Drug-resistant bugs a global threat, says WHO

Drug-resistant bugs a global threat, says WHO

Germs that defy antibiotics are now a major global health threat, causing near-untreatable cases of diarrhea, sepsis, pneumonia and gonorrhea, the World Health Organization said Wednesday.
BY MAGGIE FOX

Germs that defy antibiotics are now a major global health threat, causing near-untreatable cases of diarrhea, sepsis, pneumonia and gonorrhea, the World Health Organization said Wednesday.

Overuse and misuse of antibiotics are to blame, and the WHO’s been warning about the problem for years but it keeps worsening, says Dr. Keiji Fukuda, WHO’s Assistant Director-General for Health Security.

"We are really seeing the emergence of this all over the world," Fukuda told a news conference.

"What it means is that all of us, all our family members…when we are most vulnerable and in need of these medicines there is simply the chance that they are not available," he added.

“Unless we take significant actions to improve efforts to prevent infections and also change how we produce, prescribe and use antibiotics, the world will lose more and more of these global public health goods and the implications will be devastating.”

People are overusing antibiotics, experts agree. The drugs work well when used as directed against bacterial infections. But they don’t kill all the bad bugs, and the ones that survive can multiply and spread their drug-resistant genes. This happens especially when people take the wrong antibiotic, or take them to treat a viral infection, because antibiotics don’t affect viruses.

Perhaps worst of all is when people don’t take a full course of antibiotics — leaving a half-treated population of bacteria in their bodies to thrive and spread.

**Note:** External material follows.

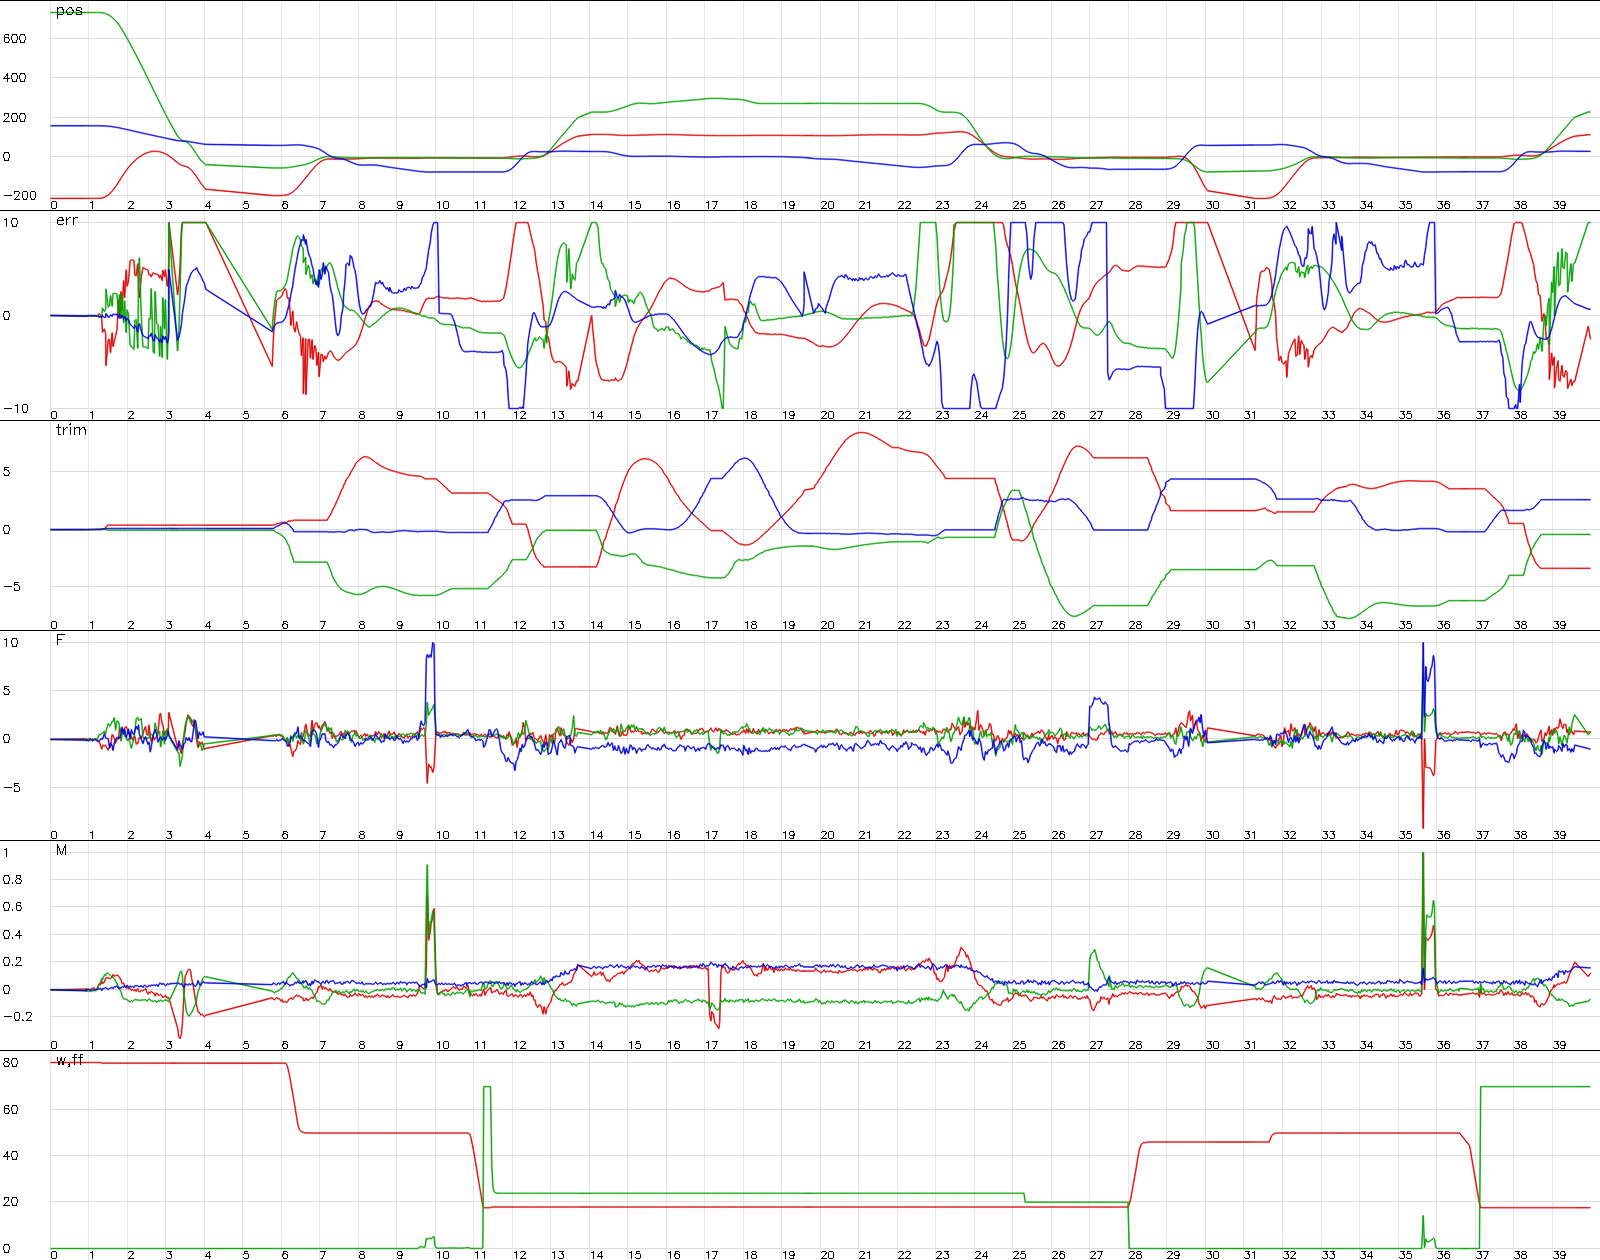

The WHO report finds that a drug-resistant strain of an intestinal bug called Klebsiella pneumonia has now spread to every region of the world. It withstands the effects of the treatment of last resort, a group of antibiotics called carbapenems.

“In some countries, because of resistance, carbapenem antibiotics would not work in more than half of people treated for K. pneumoniae infections,” WHO says.

It's been a problem in the United States for decades.

Last fall, the U.S. Centers for Disease Control and Prevention reported that more than two million people are infected by drug-resistant germs each year, and 23,000 die of their infections. The biggest killer by far in the U.S. is diarrhea-causing C. difficile.

Gonorrhea may not be immediately life-threatening, but it’s developing resistance to the drugs that used to easily treat it. Patients can be left infertile.

Nearly 322,000 cases of gonorrhea were reported in the U.S. in 2011, making it the second most commonly reported notifiable infection in the nation.

The CDC asked for $30 million in the U.S. budget to open specialized labs to help spot these infections more quickly.

Overuse in farm animals is another problem.

In an attempt to help, 25 U.S. companies said earlier this year they’d phase out the use of antibiotics to help farm animals grow fatter.

"There's been a tendency in the past for people to think that antibiotics are risk-free drugs that people should ask for and take any time they're feeling a little bit ill. That's not correct," the CDC's Dr. Steve Solomon told NBC news. "So carefully using antibiotics is really the most important thing that we can do."